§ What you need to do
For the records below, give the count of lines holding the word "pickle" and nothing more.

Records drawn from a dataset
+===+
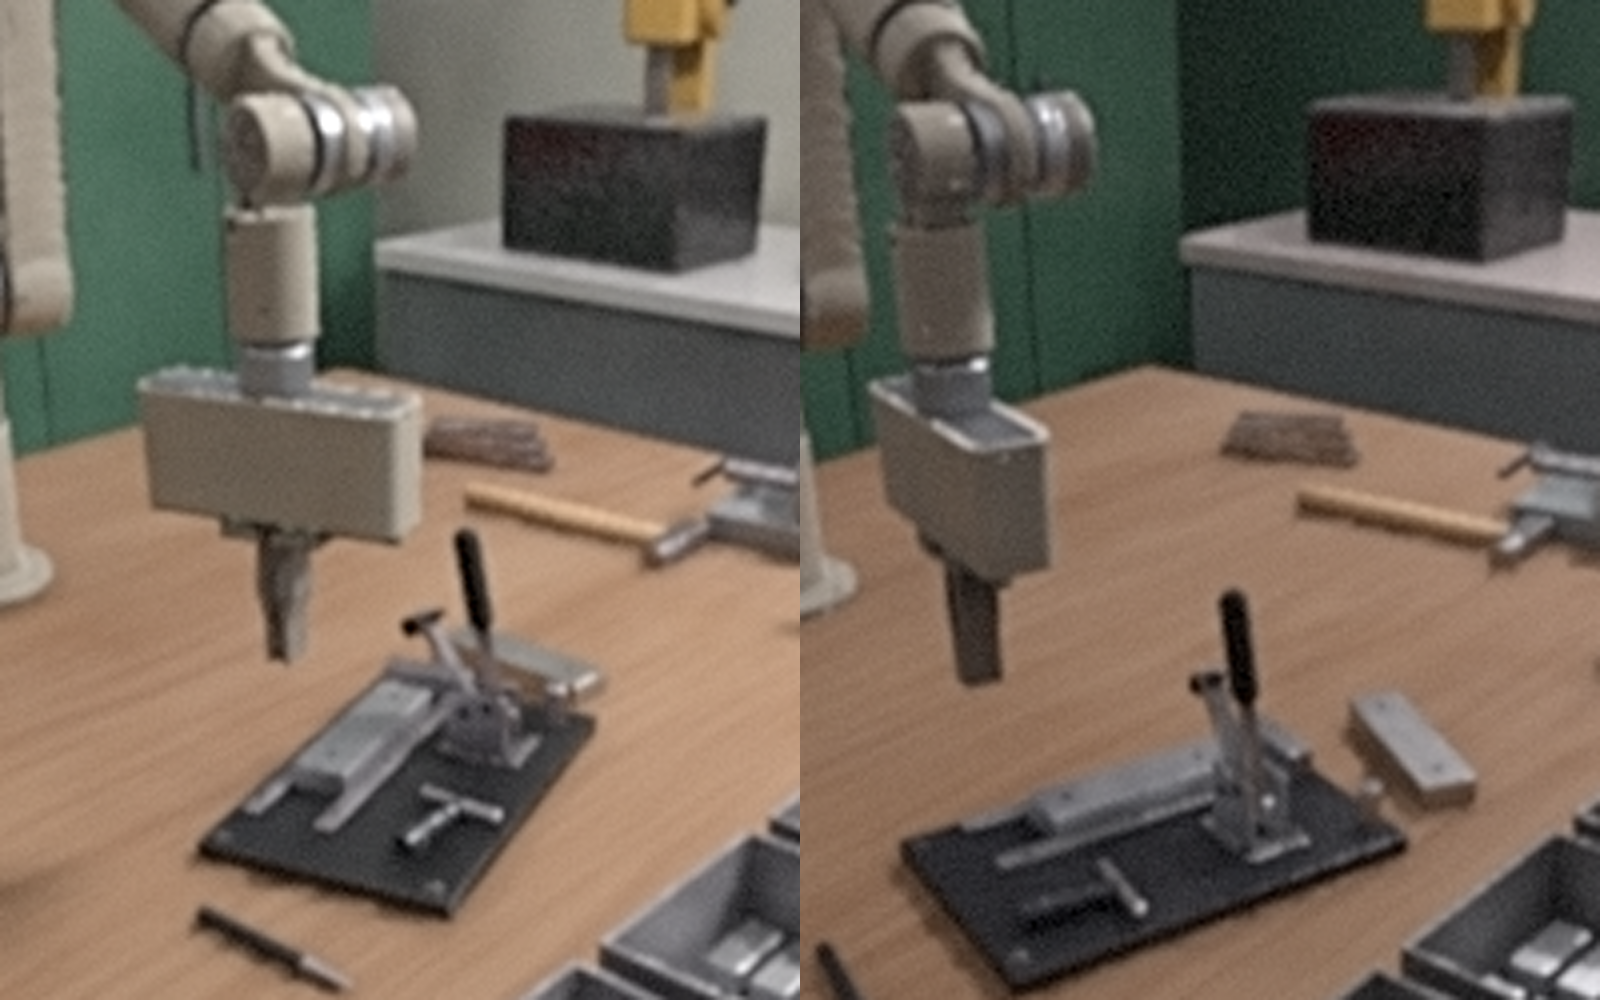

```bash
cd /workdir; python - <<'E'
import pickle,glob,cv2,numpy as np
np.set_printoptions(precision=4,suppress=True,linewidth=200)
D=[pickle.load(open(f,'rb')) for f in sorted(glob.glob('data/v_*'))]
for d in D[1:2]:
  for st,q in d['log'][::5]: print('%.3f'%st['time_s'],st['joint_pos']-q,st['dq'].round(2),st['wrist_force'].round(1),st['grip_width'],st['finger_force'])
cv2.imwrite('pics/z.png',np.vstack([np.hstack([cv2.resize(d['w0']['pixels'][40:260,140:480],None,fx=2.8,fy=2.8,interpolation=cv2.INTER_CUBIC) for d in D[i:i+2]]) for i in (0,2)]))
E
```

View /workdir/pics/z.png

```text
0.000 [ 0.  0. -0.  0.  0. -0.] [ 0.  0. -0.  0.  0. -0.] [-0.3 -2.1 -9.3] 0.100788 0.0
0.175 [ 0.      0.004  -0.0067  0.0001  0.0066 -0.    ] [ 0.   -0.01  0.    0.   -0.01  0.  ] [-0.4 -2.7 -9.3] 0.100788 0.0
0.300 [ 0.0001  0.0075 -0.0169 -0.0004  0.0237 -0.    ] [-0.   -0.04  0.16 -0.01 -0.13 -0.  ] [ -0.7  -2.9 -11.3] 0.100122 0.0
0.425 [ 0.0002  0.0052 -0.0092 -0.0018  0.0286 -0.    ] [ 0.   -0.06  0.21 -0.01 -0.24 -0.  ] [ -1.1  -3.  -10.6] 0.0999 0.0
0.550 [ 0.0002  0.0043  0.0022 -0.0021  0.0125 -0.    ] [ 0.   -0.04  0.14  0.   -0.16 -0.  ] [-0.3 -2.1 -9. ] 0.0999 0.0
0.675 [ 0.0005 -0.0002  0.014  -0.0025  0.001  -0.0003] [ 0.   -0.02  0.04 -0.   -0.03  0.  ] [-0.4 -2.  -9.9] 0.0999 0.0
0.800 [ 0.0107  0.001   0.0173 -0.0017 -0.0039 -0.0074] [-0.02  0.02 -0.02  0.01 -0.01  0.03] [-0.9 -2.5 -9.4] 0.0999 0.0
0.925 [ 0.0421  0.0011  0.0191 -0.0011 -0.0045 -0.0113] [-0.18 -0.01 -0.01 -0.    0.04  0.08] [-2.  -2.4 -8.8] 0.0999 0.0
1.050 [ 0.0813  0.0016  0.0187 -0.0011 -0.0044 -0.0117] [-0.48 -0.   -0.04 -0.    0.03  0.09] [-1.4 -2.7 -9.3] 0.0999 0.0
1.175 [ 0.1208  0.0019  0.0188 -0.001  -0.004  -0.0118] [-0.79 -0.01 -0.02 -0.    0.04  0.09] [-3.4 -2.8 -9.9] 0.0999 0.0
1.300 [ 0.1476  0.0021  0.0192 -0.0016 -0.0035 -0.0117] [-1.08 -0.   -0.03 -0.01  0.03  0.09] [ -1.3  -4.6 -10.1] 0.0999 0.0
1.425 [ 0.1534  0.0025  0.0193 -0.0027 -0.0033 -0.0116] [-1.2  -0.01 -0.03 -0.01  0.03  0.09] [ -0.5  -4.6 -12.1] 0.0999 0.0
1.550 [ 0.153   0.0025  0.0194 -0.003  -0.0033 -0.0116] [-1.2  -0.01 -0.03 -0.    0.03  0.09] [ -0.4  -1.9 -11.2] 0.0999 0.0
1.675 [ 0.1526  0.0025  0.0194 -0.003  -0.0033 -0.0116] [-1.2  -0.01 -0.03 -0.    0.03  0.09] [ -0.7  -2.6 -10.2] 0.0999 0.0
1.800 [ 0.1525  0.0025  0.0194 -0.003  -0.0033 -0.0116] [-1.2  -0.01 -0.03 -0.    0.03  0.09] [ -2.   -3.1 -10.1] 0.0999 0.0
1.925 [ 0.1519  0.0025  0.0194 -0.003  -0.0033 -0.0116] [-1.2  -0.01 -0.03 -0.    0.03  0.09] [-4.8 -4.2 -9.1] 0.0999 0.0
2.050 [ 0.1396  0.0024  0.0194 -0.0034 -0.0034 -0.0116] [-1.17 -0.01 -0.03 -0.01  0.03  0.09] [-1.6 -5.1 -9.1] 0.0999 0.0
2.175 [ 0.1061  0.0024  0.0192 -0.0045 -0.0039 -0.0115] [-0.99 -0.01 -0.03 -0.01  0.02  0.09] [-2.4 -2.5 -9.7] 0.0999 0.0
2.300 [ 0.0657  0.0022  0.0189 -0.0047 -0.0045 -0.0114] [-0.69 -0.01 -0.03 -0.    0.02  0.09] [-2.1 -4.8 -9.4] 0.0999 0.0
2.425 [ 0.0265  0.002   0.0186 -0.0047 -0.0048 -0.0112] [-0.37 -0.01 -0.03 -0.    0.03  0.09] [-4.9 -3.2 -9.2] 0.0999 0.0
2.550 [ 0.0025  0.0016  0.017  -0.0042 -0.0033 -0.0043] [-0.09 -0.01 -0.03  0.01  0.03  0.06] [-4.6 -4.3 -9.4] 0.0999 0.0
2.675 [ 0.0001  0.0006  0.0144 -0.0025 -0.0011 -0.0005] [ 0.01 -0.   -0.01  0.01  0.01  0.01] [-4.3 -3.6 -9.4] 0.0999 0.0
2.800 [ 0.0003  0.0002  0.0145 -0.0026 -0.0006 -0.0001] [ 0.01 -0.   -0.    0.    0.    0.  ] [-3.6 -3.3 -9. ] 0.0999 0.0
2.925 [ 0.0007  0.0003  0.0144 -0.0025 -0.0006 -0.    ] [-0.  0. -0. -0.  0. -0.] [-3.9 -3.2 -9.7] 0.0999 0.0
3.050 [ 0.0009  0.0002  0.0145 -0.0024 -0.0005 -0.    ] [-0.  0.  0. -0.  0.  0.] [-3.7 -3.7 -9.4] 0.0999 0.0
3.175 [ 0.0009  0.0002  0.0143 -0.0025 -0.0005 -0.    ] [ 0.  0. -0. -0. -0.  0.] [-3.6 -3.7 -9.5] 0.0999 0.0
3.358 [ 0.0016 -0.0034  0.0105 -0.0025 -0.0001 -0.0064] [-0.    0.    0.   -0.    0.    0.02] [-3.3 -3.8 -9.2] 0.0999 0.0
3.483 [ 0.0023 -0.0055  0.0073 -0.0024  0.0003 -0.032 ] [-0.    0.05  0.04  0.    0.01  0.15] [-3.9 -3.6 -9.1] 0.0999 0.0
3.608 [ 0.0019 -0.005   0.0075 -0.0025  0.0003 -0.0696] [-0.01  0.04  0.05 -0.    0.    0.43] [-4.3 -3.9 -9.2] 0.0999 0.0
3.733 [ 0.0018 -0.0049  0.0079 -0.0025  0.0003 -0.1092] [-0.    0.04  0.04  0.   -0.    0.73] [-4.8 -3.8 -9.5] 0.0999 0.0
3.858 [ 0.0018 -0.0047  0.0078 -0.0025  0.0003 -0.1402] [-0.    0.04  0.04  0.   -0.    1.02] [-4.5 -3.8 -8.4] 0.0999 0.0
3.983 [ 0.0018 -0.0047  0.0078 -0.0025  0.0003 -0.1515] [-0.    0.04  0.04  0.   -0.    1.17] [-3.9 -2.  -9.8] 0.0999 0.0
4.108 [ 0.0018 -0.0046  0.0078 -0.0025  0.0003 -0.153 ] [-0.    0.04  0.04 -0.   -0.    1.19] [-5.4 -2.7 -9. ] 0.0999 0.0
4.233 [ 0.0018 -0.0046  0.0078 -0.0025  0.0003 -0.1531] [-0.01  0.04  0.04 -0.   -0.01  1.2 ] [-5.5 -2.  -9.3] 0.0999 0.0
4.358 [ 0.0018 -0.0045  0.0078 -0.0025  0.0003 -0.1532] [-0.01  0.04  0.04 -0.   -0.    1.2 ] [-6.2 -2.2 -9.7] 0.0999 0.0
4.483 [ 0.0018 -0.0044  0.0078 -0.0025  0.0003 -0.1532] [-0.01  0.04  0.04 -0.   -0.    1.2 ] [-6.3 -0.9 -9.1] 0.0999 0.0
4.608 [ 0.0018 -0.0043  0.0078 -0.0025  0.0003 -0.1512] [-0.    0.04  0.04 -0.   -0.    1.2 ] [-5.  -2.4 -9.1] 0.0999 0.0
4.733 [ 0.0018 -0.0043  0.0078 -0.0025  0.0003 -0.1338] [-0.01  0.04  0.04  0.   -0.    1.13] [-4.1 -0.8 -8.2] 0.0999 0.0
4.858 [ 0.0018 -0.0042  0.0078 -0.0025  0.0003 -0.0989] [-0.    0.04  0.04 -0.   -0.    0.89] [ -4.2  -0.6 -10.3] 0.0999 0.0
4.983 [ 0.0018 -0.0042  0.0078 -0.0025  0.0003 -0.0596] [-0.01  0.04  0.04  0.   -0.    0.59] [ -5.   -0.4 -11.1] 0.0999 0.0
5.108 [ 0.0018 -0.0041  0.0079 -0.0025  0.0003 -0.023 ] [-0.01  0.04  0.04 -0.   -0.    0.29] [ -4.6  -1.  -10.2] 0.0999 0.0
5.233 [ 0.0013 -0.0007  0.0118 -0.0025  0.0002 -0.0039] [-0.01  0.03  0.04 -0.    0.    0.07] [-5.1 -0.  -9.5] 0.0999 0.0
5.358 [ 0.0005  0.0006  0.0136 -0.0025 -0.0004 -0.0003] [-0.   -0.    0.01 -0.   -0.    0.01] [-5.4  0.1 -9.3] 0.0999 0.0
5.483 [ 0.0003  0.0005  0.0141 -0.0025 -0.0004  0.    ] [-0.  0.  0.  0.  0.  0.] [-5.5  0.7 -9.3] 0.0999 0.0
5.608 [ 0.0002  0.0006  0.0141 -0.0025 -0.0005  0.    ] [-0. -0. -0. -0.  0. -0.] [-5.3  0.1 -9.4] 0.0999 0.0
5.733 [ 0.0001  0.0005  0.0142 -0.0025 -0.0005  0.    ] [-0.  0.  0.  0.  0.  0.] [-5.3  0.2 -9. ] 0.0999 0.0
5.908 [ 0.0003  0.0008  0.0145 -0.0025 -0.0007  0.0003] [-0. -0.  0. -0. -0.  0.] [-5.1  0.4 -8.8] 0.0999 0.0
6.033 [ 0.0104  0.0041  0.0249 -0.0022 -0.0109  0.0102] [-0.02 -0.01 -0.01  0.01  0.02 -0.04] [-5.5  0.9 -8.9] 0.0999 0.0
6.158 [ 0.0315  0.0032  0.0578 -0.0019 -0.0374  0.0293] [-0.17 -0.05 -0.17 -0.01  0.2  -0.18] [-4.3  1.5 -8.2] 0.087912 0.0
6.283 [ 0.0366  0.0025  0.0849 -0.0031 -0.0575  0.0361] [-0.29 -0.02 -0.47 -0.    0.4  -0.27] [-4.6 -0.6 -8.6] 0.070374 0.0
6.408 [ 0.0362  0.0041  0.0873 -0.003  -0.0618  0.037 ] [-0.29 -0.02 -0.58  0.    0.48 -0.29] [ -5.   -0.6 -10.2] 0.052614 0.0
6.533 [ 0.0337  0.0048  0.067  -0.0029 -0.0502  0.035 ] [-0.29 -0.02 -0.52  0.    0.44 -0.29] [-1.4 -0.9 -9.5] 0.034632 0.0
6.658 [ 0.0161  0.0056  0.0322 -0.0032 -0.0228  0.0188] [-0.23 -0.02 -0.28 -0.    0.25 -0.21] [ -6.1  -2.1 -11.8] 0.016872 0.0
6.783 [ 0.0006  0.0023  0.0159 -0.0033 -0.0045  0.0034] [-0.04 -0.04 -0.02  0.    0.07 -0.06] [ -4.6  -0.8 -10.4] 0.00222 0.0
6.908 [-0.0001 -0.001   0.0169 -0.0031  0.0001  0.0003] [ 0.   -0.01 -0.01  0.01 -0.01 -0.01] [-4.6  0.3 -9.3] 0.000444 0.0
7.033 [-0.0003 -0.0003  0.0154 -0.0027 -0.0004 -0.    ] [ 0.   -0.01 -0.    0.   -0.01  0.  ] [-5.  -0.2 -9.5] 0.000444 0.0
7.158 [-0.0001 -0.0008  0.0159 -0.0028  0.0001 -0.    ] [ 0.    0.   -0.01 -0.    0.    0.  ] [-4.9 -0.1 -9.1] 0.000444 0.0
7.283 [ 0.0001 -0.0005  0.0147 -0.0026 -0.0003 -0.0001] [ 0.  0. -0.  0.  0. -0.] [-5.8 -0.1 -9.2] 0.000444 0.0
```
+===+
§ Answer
2